DSIJ Mindshare

In Focus: Put Your Investments Back On Track

It is a well-known fact that one must have a plan in place to achieve investment success. It’s equally important to adopt an appropriate investment strategy so as to tackle different challenges during one’s defined time horizon. However, in reality, many investors either do not plan or abandon their long-term investment plan when faced with unfavourable market conditions.

Considering the complexities of the financial markets, it is strongly recommended that every investor must invest judiciously and follow an investment process to achieve his or her investment goals and be in control of such investments at all times. Needless to say, monitoring of the portfolio plays an important role in achieving the desired results from a carefully designed investment portfolio. In fact, it is equally important to carry out a detailed analysis of the portfolio once a year. This can be done at the start of a calendar year.

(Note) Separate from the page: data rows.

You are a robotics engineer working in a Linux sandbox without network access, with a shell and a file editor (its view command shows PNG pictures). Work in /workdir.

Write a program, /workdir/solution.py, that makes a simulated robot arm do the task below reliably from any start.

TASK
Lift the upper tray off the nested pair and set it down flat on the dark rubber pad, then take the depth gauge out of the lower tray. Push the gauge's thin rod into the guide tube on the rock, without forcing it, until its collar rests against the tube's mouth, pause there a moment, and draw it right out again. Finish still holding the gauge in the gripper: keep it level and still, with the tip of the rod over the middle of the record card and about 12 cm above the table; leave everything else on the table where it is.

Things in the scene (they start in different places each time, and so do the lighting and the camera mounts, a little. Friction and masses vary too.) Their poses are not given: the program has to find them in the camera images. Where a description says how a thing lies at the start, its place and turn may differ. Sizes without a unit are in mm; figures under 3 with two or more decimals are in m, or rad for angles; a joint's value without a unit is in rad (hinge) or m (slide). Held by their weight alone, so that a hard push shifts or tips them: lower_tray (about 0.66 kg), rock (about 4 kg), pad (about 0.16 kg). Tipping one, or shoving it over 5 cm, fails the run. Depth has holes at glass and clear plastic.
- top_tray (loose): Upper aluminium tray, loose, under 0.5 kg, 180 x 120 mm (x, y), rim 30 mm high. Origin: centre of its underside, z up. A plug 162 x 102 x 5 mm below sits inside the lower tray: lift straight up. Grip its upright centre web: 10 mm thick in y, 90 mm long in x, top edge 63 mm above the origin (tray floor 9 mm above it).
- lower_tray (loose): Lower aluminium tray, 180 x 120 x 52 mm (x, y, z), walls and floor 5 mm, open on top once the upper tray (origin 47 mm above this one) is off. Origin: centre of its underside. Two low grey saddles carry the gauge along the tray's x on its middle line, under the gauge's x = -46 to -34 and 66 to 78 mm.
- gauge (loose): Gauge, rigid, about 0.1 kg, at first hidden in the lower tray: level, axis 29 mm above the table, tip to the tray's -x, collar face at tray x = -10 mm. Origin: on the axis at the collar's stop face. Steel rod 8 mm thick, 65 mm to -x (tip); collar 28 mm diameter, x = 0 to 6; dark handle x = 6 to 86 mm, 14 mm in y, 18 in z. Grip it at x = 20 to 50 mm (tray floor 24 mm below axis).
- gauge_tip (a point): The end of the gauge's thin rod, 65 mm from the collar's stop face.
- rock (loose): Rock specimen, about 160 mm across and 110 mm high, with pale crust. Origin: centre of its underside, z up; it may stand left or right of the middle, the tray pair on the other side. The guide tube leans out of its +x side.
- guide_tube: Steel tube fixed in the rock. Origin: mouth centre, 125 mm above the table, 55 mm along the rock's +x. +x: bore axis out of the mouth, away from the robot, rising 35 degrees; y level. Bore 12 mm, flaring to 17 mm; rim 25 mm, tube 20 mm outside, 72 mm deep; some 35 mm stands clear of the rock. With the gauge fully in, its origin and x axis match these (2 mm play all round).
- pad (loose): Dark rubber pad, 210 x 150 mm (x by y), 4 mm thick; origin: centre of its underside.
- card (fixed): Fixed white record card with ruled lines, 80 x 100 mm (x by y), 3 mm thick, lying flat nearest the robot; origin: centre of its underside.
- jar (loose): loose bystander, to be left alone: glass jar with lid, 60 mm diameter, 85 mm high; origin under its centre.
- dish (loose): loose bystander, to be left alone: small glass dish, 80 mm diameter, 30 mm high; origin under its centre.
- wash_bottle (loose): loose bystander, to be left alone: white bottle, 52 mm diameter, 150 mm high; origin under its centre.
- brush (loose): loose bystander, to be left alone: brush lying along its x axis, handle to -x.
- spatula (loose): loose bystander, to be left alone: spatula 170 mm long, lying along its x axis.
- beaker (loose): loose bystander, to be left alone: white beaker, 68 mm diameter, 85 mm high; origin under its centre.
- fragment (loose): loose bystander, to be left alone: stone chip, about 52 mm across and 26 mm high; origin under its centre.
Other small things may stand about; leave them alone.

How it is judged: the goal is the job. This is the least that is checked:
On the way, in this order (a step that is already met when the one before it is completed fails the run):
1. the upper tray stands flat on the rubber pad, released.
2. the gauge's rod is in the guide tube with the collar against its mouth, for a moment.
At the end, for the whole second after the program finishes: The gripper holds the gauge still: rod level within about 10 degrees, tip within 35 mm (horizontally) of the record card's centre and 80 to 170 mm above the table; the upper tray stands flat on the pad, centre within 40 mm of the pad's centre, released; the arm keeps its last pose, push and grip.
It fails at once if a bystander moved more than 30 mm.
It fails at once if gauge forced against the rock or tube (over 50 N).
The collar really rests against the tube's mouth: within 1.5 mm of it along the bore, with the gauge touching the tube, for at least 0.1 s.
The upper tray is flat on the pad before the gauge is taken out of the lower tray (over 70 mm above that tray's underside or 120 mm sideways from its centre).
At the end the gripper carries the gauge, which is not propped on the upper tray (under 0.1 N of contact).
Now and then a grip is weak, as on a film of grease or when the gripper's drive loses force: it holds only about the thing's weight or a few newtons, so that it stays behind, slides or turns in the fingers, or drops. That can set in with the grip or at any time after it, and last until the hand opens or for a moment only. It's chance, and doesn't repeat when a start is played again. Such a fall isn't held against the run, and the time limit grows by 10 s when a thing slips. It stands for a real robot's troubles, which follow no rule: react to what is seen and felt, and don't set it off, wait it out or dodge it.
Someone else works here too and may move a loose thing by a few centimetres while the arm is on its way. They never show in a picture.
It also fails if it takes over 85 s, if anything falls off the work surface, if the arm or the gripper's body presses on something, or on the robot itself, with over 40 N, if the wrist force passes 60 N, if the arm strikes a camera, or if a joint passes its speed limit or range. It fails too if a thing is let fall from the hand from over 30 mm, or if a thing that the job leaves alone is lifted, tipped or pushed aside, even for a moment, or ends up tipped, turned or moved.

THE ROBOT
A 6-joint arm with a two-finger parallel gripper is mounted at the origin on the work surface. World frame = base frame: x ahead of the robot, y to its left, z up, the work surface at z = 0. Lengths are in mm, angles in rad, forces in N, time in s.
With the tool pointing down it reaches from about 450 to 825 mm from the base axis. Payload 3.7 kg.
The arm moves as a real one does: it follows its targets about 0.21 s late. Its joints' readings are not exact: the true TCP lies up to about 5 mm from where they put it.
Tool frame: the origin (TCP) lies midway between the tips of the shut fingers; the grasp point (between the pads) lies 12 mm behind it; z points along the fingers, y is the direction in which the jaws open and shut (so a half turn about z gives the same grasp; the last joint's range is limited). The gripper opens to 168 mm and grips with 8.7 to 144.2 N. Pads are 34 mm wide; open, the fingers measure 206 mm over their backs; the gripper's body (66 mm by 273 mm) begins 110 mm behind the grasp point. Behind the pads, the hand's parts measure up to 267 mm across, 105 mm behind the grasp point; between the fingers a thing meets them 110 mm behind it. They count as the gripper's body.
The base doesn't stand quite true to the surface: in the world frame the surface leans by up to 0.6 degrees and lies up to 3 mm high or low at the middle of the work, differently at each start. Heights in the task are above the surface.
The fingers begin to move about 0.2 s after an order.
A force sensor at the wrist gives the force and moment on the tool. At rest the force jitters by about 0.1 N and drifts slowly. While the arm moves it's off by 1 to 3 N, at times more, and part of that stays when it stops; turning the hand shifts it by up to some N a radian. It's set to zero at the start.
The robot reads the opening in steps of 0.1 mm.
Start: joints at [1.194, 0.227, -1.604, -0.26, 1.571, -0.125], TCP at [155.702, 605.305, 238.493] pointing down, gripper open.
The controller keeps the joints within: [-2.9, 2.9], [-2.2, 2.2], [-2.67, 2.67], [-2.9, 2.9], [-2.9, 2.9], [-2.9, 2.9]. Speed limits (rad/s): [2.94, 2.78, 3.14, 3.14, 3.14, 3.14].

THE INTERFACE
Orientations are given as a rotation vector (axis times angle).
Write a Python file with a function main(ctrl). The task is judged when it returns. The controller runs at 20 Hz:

Although there is no significance of a new year in the review and investment process, it is always advisable to maintain the discipline of reviewing the portfolio at fixed intervals. If you want to be in control of your portfolio and would want to achieve investment success on a sustained basis, let the start of the year 2015 be the turning point in this direction. Remember, keeping an eye on your portfolio in a disciplined manner can go a long way in securing your financial future. Here is what you need to do:

Begin the process by focusing on risk management. Review your life insurance and make sure that you are adequately insured. Most investors in our country often make the mistake of either ignoring this important aspect of financial planning or choosing traditional products that are investment-cum-insurance products. In fact, many of them end up accumulating a number of polices. Remember, it’s not the number of policies but the quantum of risk cover that should matter to you. A term insurance plan is an ideal product to reduce your costs and to ensure adequate risk cover. Also make sure that you have adequate health insurance cover. Creating an emergency fund allows you to continue your investment uninterruptedly even when you are faced with any financial exigency.

Take a close look at your existing asset allocation. You must know that a significant part of your portfolio growth comes from the asset allocation. Therefore, you must attempt to have an asset allocation that can create the right balance between risk and reward. Therefore, if your asset allocation is either too aggressive or conservative, it’s time to rebalance it. The right way to do so is to invest in debt funds for short term, hybrid funds for medium term, and equity and equity-related funds for the long term.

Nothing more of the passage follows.